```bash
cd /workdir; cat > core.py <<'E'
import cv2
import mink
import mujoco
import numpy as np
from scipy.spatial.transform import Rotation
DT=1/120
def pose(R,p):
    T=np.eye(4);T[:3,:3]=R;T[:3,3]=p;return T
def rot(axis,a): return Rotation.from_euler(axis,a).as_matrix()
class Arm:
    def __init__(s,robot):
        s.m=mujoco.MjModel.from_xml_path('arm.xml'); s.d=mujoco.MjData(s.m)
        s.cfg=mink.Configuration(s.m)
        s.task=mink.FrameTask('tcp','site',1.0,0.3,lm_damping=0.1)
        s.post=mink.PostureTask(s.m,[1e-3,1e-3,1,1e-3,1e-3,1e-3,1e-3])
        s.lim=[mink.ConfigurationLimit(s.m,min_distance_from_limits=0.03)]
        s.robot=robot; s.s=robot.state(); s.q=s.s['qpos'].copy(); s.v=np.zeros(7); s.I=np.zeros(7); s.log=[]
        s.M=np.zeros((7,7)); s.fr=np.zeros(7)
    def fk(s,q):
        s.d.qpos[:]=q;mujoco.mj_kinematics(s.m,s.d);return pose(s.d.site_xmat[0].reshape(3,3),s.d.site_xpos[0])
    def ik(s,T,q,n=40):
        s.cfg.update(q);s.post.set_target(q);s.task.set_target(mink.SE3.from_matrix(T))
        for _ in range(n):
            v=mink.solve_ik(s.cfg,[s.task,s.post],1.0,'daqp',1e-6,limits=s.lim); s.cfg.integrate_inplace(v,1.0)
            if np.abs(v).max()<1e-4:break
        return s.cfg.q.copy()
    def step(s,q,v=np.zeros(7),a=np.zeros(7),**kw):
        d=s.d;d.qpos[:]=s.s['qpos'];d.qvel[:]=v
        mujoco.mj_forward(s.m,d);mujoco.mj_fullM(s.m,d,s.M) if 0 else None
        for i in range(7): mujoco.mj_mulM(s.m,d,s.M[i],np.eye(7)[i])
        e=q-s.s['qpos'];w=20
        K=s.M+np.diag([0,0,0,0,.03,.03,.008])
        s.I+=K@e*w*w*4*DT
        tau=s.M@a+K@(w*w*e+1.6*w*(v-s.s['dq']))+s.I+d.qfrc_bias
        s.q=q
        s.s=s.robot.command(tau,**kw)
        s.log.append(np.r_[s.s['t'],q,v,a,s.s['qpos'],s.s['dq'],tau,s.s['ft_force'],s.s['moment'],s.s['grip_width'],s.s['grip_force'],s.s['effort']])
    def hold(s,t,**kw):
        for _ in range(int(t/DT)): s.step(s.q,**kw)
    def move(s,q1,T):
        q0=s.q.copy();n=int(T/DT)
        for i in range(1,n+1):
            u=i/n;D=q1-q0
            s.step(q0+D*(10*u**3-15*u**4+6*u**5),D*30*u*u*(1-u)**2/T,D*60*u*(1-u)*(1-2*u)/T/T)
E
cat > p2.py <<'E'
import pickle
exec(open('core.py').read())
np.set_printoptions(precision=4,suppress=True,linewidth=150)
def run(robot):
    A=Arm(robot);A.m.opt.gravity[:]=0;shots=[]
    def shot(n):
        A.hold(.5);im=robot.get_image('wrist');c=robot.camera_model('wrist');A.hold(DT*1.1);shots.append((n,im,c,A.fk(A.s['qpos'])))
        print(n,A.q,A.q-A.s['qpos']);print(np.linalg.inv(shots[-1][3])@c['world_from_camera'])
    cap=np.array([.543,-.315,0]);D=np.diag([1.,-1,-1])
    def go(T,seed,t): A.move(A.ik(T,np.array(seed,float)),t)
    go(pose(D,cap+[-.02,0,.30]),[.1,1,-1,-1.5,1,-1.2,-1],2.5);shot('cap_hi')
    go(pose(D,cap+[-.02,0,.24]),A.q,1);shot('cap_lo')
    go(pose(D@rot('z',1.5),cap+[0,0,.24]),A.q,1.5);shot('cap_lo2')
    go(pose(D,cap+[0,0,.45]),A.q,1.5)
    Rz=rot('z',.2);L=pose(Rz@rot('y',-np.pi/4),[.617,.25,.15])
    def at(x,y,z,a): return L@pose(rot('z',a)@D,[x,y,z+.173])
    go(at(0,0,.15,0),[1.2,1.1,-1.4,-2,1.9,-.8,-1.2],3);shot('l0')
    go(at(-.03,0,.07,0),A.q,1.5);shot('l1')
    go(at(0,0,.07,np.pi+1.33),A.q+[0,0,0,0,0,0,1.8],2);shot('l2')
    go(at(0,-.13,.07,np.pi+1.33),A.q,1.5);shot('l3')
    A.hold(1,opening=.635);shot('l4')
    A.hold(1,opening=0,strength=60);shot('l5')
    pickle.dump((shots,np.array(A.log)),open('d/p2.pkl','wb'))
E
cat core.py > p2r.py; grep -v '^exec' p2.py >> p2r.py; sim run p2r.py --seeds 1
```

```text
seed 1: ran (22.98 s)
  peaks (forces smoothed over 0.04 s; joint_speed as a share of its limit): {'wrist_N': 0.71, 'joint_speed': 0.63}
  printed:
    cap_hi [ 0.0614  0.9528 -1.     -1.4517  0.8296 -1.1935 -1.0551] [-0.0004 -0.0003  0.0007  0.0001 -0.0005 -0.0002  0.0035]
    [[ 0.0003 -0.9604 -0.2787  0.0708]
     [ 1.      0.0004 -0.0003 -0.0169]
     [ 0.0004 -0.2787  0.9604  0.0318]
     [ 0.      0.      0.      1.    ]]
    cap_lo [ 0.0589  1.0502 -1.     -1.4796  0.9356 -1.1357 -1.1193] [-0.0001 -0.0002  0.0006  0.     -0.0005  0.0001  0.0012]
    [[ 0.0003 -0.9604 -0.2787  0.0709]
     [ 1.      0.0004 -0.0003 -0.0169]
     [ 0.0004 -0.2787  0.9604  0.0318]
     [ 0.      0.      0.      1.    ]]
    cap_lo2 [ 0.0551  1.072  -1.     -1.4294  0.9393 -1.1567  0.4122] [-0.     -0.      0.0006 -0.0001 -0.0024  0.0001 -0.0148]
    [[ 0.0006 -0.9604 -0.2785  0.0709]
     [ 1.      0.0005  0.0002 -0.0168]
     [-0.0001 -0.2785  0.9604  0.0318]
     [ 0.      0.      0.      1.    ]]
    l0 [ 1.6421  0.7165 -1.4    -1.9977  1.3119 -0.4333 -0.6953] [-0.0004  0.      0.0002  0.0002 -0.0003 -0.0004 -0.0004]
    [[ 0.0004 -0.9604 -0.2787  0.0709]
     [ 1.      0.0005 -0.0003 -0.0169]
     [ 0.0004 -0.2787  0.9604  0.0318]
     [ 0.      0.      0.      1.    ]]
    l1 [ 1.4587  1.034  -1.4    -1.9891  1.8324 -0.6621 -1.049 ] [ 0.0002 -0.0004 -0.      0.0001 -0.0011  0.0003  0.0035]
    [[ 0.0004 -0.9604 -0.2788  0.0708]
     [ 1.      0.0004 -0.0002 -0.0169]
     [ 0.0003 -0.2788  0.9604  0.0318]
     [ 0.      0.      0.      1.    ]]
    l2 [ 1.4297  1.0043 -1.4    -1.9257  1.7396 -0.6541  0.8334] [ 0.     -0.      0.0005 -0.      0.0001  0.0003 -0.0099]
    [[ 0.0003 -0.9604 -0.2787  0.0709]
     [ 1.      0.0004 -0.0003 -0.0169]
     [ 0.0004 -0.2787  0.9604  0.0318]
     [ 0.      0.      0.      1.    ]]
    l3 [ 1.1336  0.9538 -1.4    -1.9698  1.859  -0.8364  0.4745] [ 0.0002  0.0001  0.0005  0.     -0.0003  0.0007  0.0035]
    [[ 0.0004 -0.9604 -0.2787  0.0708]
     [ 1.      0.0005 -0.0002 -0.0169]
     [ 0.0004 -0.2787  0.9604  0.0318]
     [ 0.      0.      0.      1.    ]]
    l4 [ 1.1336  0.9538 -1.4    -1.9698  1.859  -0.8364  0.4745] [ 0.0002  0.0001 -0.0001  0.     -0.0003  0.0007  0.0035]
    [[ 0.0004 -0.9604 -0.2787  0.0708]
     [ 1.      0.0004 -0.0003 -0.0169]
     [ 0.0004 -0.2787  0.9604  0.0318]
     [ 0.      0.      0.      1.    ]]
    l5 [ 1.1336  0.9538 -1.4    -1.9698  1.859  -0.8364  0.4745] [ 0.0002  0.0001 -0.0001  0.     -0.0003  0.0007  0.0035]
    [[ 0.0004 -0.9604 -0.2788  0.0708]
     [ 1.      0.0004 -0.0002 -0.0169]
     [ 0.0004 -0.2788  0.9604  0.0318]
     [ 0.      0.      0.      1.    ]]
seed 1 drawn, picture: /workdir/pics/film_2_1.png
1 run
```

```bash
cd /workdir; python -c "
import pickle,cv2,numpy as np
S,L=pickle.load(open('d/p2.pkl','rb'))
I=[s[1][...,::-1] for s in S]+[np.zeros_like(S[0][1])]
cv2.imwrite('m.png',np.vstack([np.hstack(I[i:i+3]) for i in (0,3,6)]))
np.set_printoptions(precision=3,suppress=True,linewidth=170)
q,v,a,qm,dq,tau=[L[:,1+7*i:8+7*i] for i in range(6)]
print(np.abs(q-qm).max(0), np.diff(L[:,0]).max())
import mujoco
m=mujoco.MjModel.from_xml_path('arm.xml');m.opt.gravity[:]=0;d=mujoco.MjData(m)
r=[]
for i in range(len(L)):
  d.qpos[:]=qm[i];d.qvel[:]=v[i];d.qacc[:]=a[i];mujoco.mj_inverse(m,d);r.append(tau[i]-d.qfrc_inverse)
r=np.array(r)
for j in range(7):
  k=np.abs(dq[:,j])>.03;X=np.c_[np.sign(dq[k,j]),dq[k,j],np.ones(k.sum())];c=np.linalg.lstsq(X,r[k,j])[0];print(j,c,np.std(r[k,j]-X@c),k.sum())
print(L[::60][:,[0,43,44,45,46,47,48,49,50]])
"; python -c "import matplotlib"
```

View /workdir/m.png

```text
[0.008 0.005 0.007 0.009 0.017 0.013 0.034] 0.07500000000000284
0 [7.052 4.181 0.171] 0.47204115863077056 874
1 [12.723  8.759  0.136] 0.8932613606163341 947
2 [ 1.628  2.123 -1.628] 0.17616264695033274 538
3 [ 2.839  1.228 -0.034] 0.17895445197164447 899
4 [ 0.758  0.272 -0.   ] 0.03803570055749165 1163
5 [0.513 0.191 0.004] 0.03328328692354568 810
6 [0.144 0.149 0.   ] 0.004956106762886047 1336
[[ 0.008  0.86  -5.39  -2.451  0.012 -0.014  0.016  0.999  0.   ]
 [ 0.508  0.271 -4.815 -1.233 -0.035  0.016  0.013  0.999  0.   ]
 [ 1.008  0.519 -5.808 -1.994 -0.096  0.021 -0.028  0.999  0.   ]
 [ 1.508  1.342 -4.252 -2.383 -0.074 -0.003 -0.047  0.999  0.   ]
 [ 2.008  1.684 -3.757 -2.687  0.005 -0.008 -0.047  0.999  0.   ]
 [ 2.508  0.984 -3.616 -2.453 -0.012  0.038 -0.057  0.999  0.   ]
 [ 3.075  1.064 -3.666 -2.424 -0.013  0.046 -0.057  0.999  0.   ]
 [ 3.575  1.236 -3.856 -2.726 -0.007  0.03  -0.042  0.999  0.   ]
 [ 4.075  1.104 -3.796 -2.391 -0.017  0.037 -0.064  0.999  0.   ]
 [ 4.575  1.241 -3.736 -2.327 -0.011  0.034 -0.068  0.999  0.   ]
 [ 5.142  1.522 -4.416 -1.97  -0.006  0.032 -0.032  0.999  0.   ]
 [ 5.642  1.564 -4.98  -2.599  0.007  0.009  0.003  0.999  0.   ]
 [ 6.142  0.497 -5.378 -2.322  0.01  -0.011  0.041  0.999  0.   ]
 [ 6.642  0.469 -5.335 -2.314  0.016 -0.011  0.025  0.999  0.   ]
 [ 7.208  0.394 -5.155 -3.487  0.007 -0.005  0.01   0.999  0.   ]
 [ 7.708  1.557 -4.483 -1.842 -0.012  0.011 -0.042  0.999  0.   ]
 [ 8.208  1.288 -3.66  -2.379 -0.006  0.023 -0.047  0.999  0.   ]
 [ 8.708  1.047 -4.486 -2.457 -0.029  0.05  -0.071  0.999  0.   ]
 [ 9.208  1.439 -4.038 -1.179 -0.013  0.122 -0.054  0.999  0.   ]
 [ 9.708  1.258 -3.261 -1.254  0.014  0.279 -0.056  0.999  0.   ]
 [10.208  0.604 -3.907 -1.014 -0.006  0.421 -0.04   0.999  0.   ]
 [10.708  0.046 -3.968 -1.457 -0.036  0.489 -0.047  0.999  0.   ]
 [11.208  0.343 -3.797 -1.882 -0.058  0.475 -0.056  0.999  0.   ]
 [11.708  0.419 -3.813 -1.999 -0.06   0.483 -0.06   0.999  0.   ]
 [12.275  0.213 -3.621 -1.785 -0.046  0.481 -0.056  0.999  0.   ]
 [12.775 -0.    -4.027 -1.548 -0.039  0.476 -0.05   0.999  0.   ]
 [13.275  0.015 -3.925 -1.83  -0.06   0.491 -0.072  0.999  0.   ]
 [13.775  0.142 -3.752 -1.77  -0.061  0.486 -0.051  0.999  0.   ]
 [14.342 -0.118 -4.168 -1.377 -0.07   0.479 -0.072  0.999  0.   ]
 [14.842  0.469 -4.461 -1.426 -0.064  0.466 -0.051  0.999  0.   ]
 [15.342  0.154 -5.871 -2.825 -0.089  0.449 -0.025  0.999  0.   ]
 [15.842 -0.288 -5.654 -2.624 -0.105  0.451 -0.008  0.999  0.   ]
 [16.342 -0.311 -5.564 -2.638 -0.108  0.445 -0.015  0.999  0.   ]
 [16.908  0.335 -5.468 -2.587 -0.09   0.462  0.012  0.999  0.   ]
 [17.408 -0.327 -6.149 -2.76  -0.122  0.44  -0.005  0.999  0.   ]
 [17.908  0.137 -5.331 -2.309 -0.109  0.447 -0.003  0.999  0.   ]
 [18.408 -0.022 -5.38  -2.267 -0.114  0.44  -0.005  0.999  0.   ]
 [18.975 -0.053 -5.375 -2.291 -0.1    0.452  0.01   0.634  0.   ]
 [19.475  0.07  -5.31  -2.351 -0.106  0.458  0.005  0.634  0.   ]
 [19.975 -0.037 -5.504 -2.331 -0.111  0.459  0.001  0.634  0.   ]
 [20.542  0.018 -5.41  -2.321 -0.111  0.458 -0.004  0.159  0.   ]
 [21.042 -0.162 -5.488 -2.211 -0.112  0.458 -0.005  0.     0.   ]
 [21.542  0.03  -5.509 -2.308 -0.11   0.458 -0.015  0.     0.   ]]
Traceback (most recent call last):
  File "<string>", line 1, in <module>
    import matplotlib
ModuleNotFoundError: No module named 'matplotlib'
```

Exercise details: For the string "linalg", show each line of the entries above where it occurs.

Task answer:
        print(n,A.q,A.q-A.s['qpos']);print(np.linalg.inv(shots[-1][3])@c['world_from_camera'])
  k=np.abs(dq[:,j])>.03;X=np.c_[np.sign(dq[k,j]),dq[k,j],np.ones(k.sum())];c=np.linalg.lstsq(X,r[k,j])[0];print(j,c,np.std(r[k,j]-X@c),k.sum())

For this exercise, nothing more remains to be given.